Trump on Tuesday appointed Musk and onetime Republican presidential candidate Vivek Ramaswamy to co-lead what is being called the “Department of Government Efficiency,” tasked with eliminating government bureaucracy. The two billionaires’ positions do not hinge on congressional approval. Their work is expected to conclude by July 4, 2026, the 250th anniversary of the signing of the Declaration of Independence.

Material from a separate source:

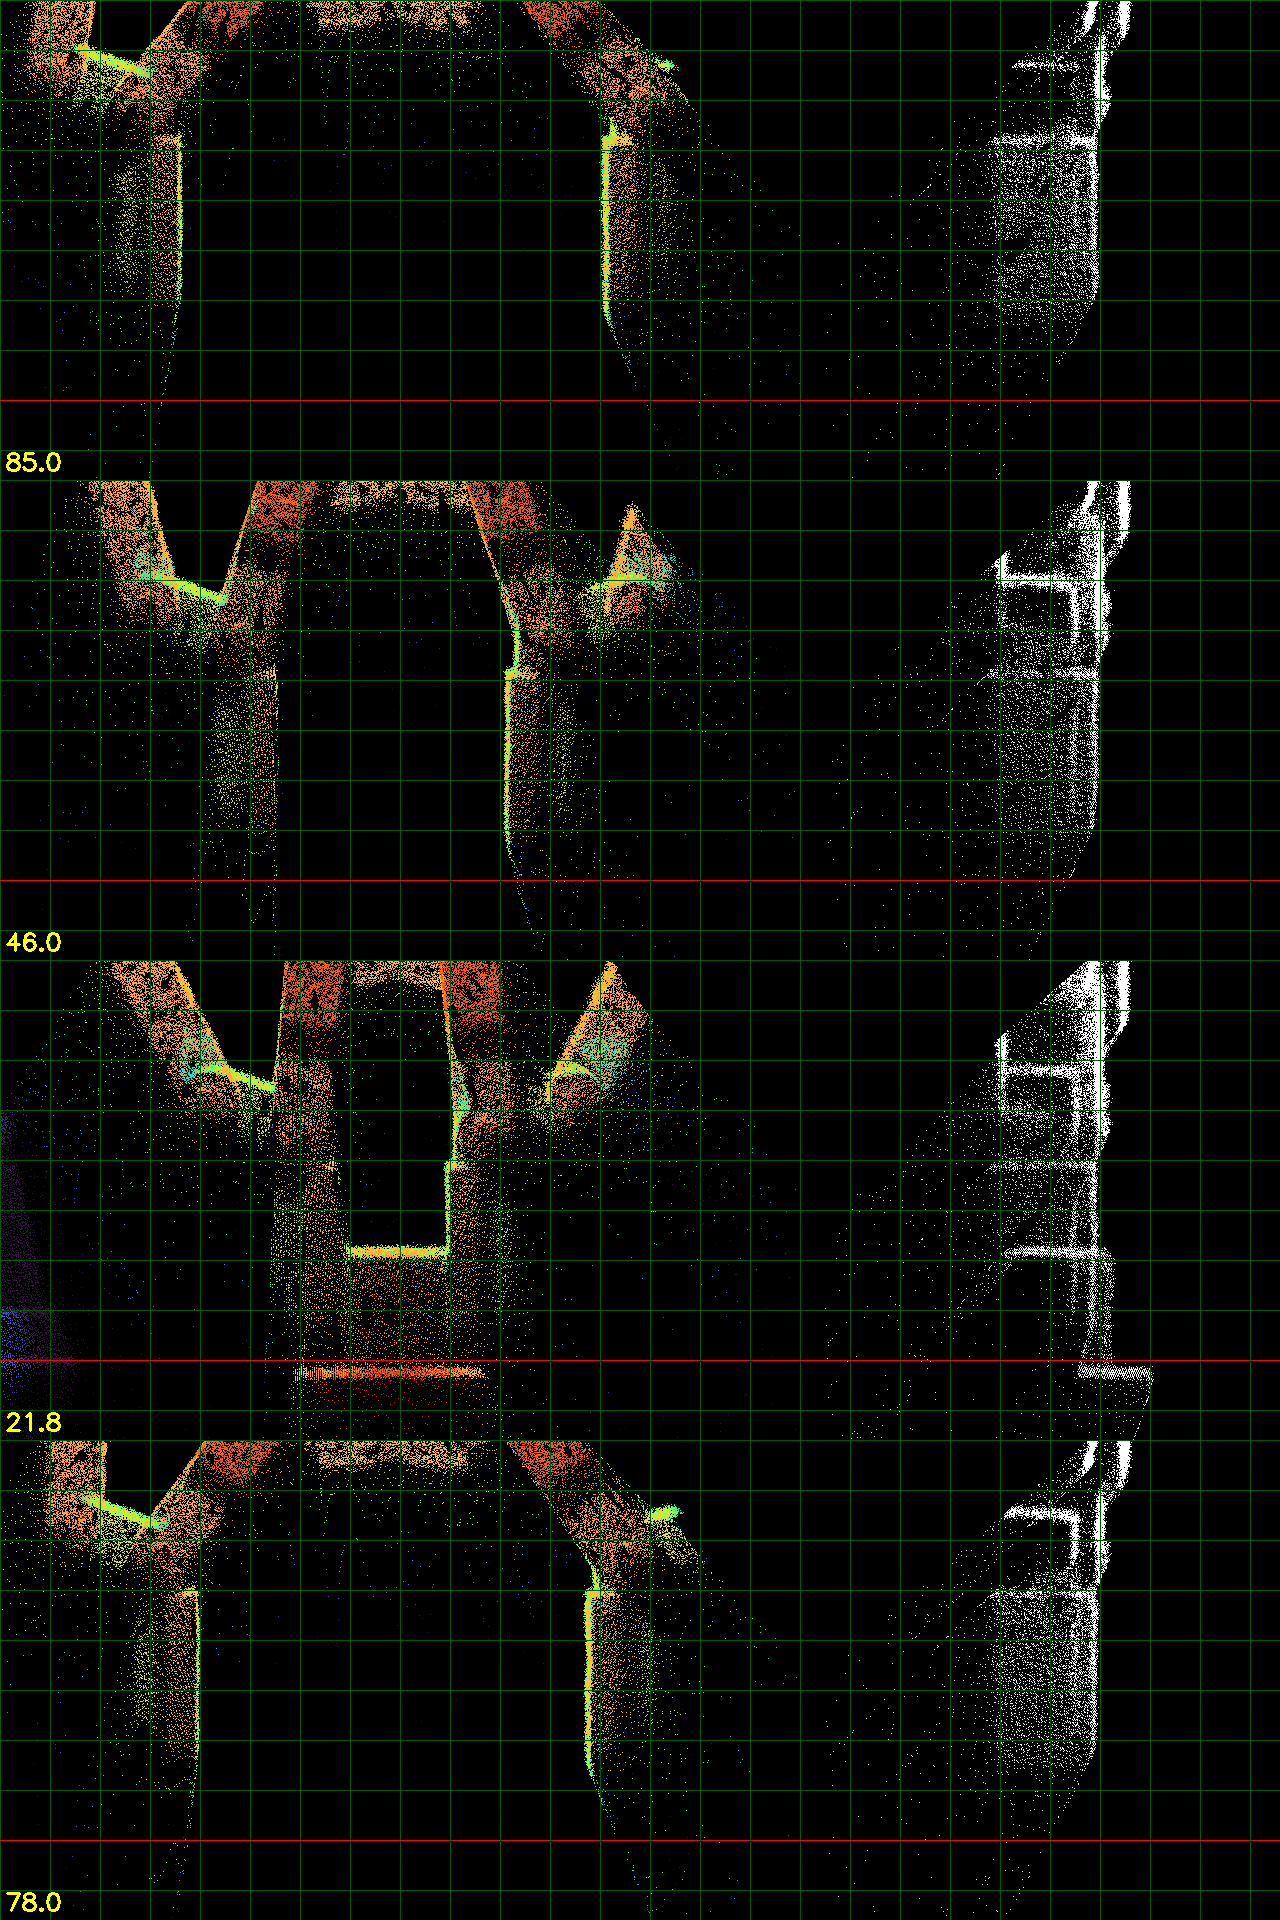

“Musk will be in charge of government efficiency with the goal of thinning out unnecessary staff and programs,” Yun said. “We do not know where or when he will focus. The bulk of spending is currently off limits to any cuts, like Social Security.”

Analysts have expressed skepticism over what Musk and Ramaswamy actually can accomplish, emphasizing that Congress has power over the U.S. government’s budget and often ignores the White House’s proposals.

The new effort is comparable to the Simpson-Bowles commission on deficit reduction created during the Obama administration in 2010. That body’s recommendations were not passed into law even as they drove the conversation at that time, said TD Cowen Washington Research Group’s Chris Krueger in a note.

“The track record on generating attention and driving the conversation is quite good; the track record on implementation is quite poor. Time will tell,” Krueger wrote.

Beacon Policy Advisors senior policy analyst Andrew Lokay made a similar point.

“Despite Musk and Ramaswamy’s best efforts, history is not on their side when it comes to federal fiscal commissions,” he said. “Enthusiastic support from the Oval Office could make their task easier than previous commissions, but achieving significant cuts to federal spending could still be an uphill battle.”

On the campaign trail, Trump promised to bring down mortgage rates to a 2% level. Mortgage rates were last at 2% during the pandemic, when the Federal Reserve decreased its benchmark policy rate as the pandemic led to widespread closures and suppressed economic activity.

Yun said in a Nov. 8 speech at a NAR conference that mortgage rates during Trump’s first term were around 4%. “Are we going to go back to 4%? Per my forecast, unfortunately, we will not,” Yun said. “It’s more likely that we’ll go back to 6%. That will be the new normal, bouncing around 5.5%-6.5%.”

How does the federal deficit affect mortgage rates?

Mortgage rates closely track the yield on the 10-year Treasury note, meaning they rise and fall in tandem with it. If the government borrows more money, it must pay higher interest rates to attract buyers of its debt. A bigger federal deficit would then lead to higher mortgage rates for buyers.

“Today, we have a massive budget deficit at a time when we are not in an economic recession,” said Yun. “Clearly President-elect Trump will not stop tax cuts — he will extend or expand them.”

“There will be less mortgage money available because the government is borrowing so much money,” he added. “However, if the Trump administration can lay out a credible plan to reduce the budget deficit, then mortgage rates can move downward.”